A project manager from the East Africa branch of Sinohydro talks with Kenyan officials at the site of the Nairobi-Thika Road. Provided to China Daily |
As China encourages more enterprises to go abroad, project contractors in Africa find themselves competing not just against their Western counterparts but also their peers
"I can't sit without a project for five years, even though we are a state-owned enterprise," Wang Xiaoming says in his office in Nairobi.
Wang is the chief financial officer of the East African branch of China Overseas Engineering Group Co Ltd, a subsidiary of China Railway Group Ltd, which entered Kenya in 1984. Business originally focused on foreign aid and residential construction.
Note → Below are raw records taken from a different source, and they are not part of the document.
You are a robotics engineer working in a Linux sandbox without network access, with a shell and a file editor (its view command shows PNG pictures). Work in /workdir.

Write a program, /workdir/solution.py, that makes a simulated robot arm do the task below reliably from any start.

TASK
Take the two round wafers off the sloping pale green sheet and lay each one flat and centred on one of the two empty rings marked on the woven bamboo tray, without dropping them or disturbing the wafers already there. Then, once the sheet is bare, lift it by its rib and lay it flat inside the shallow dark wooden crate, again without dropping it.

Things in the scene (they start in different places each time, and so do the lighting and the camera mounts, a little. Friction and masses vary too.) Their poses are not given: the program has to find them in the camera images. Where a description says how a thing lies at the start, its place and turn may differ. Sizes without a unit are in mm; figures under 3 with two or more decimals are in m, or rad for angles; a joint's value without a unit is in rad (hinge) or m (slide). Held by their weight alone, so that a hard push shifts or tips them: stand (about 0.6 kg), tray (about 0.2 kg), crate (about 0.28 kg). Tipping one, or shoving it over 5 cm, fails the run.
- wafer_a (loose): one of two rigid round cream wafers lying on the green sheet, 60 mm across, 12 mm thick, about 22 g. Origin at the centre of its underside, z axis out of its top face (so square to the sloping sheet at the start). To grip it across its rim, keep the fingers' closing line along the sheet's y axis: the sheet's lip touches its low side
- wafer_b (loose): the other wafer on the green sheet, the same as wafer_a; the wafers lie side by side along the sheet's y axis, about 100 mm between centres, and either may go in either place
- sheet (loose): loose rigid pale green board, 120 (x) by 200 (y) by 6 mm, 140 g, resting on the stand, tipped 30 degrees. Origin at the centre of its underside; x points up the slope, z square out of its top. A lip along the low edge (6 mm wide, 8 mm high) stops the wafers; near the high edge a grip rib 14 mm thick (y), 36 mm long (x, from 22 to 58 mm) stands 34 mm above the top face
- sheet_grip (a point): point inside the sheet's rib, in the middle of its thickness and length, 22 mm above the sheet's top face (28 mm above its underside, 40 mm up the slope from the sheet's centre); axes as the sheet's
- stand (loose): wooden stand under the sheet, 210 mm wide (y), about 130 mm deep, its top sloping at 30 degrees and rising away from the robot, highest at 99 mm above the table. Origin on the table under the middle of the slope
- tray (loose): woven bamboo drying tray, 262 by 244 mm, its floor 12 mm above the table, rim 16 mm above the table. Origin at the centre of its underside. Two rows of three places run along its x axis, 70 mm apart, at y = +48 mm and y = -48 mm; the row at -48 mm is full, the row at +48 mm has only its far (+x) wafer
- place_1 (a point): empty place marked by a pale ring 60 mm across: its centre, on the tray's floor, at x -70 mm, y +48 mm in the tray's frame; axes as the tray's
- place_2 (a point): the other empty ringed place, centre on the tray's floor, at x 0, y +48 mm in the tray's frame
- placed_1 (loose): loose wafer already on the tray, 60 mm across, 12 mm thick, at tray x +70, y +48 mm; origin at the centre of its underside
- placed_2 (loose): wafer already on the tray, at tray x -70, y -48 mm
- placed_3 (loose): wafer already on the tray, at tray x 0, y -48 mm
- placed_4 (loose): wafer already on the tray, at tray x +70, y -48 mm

It expanded to large infrastructure construction projects in 2007, with a model of tendering for projects and subcontracting them to construction companies.
Gong Changyin, deputy regional manager of the East Africa branch of Sinohydro Corp Ltd, says that Africa is a large and promising market.
"As long as African countries are determined to develop, they need to build infrastructure such as roads, railways and ports. We had very few competitors when getting into the Kenyan market in 1997, but now companies from Turkey, India and Western countries all are our competitors," he says.
In addition, competition among Chinese companies is becoming fierce as companies from different provinces, including Jiangsu, Fujian and Sichuan, eye the market, following the lead of state-owned enterprises, Gong says. This has influenced Chinese project contracts in Kenya as provincial enterprises are flexible in management and mechanism, he says.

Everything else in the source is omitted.